The book conveys that life is unfair at every level. Highly visible, cruel inequality ensures that sinister unfairness and corruption never end.
Wednesday, February 16
Memories of love
The Parted Earth is a family saga that begins with the 1947 Partition of India. A teenager, Deepa, observing and worrying how New Delhi and neighborly relations can change violently in a short period of time, recalls a comment from her mother: “People are inherently good… they’re just not inherently good all of the time.” The comment ominously foreshadows the ethnic hatred and violence of the Partition, turning neighbors against neighbors and even some parents against children, as noted by Stanford’s Partition Archive:
“Up to two million people lost their lives in the most horrific of manners. The darkened landscape bore silent witness to trains laden with the dead, decapitated bodies, limbs strewn along the sides of roads, and wanton rape and pillaging. There was nothing that could have prepared the approximately 14 million refugees for this nightmare. The 1947 Partition of the Indian subcontinent into the independent nations of Hindu-majority India and Muslim-majority Pakistan was accompanied by one of the largest mass migrations in human history and violence on a scale that had seldom been seen before.”

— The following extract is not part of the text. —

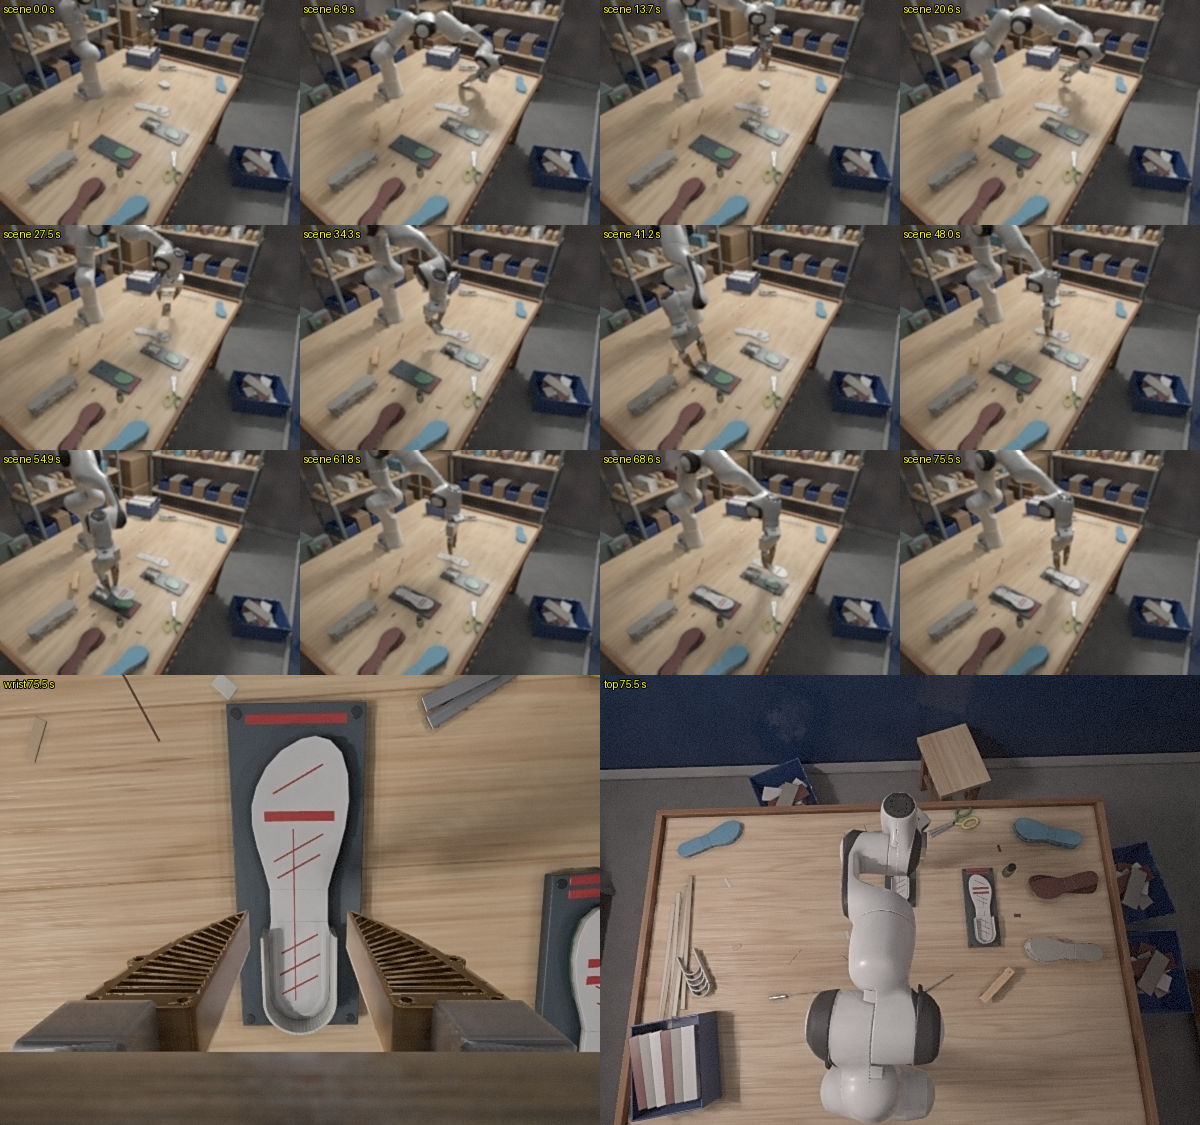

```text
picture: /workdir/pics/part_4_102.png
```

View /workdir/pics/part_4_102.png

The book begins sweetly, taking on the tone of a young adult novel while describing the happy life of Deepa, the only child of two progressive physicians. But violence and chaos mark the summer of 1947 with India on “the verge of a war with itself.” The brutality and separations haunt survivors long afterwards, lingering for generations. For those who witnessed the atrocities, “Distance and time were inconsequential.” Collective grief ensures loneliness, trust is fragile, and parents struggle to explain events to their children. Withholding information about a child’s father, conceived during the chaos, is cruel. Learning horrific truths about a parent’s role in atrocities is perhaps even worse.
Deepa bears a son, Vijay, who searches for the father he never met and answers about his mother’s resentment. A search in India and Pakistan separates him from his daughter, Shanti, who is 10 and raised in the United States.

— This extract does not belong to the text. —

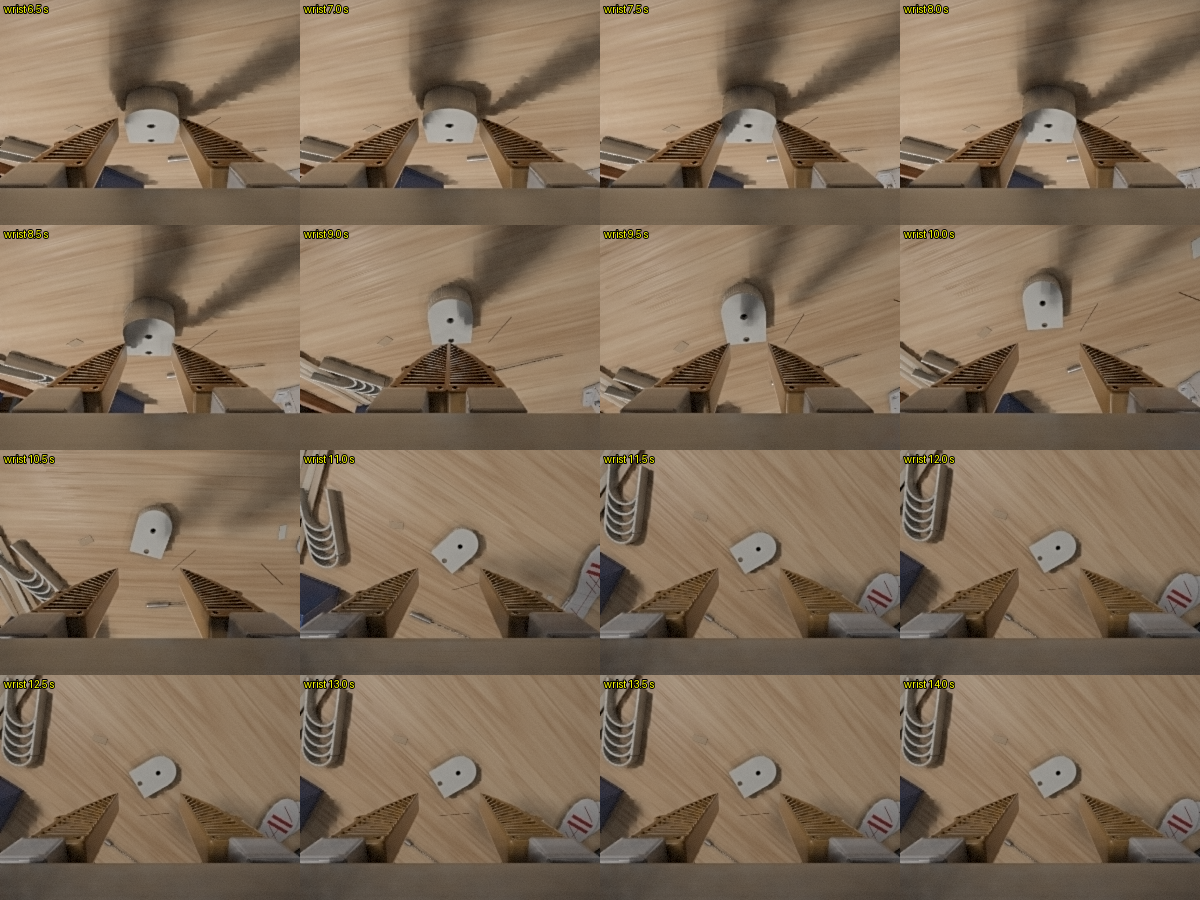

Every character, during the days of Partition and long afterward, is left feeling as if he or she could have done more – displayed more grace, more compassion, more patience.

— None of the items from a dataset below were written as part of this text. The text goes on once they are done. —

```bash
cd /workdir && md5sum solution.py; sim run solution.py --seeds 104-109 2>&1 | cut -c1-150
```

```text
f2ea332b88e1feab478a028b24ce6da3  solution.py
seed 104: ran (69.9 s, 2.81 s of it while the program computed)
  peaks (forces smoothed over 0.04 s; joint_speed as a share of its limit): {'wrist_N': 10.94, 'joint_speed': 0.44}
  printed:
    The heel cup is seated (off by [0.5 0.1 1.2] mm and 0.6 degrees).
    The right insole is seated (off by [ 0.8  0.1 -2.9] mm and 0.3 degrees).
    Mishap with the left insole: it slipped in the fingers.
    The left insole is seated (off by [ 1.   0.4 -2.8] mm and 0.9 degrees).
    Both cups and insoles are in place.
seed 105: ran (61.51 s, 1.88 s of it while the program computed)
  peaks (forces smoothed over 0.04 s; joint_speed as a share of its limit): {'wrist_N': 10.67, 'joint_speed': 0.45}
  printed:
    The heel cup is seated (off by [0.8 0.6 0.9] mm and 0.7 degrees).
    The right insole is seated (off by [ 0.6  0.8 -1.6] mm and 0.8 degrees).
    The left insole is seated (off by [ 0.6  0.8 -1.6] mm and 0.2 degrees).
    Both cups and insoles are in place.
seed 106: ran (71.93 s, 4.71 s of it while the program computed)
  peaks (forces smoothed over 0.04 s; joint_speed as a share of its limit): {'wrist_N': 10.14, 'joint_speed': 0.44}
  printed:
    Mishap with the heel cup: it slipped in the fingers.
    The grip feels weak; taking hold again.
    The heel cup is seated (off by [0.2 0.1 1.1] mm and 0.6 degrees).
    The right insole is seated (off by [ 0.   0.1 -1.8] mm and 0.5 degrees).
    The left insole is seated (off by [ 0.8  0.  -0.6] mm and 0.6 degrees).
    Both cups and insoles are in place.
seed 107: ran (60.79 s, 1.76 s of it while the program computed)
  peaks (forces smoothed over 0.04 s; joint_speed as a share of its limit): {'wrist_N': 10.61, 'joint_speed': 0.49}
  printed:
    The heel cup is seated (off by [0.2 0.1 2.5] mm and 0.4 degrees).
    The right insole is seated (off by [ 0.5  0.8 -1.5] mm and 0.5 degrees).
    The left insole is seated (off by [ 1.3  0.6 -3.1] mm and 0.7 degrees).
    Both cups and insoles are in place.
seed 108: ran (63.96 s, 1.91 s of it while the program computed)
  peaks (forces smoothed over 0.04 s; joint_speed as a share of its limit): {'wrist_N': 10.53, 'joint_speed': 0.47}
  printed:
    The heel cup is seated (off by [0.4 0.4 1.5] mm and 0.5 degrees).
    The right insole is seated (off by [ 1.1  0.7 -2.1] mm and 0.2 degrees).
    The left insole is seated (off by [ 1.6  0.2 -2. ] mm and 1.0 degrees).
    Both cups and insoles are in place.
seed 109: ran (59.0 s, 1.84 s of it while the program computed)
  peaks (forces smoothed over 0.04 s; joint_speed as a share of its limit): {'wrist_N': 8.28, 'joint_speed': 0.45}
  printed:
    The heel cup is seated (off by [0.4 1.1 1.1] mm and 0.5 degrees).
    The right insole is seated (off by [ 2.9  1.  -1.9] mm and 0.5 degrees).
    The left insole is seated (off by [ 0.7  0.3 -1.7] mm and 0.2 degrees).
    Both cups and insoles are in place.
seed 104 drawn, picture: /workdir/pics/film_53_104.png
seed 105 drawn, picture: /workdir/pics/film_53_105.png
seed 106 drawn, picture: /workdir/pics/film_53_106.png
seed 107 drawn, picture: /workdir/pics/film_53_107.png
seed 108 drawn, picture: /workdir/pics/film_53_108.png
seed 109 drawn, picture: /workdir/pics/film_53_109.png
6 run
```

Unlikely friendships that cross generations and cultures bring comfort, new perspectives and even rescue. For Vijay, it’s Miss Trudy – his mother’s friend who cares for him and treats him as her own. His mother was stern, ensuring completion of homework, assigning extra math problems to do and books to read, providing shelter and food. Yet “Miss Trudy taught him how to make dough rise for bread, how to sew on a button, how to draw a dragon, kick a football…. She tended to his skinned knees, comforted him when his classmates called him a half-caste bastard. Miss Trudy let him be weak, so that when his mother picked him up in the evenings, he could pretend to be strong.”
Deepa is furious after Miss Trudy poses the boy's questions about Vijay’s father. More than anything, Deepa feels “betrayal… sudden understanding about the special closeness her son shared with his babysitter, instead of his own mother.”
Years later, Shanti, wonders why Vijay, her father, was so distant, spending so much time in India. In her forties, she forms and embraces a friendship with an elderly widow next door, whose husband committed suicide, and the two women share details from their pasts.
Sharing stories and close listening pays dividends as Shanti finds the widow’s husband on a website that documents Partition experiences, and the widow locates the sister of Vijay’s father, Shanti’s grandfather, in Pakistan.
Planning for Partition and the aftermath with mass migration, surging resentment and violence, spanned a few months, but the rebirth, renewal, and forgiveness required years.
Shanti spent only a few days at a time with her father, but is grateful to have known his love. “She didn’t have it for long enough. But now, in her forties, she felt it stronger than ever. She would hold on tight to it and never let it go.” Love, however brief, is embedded in memories, providing strength to trust and care for others even while handling loss.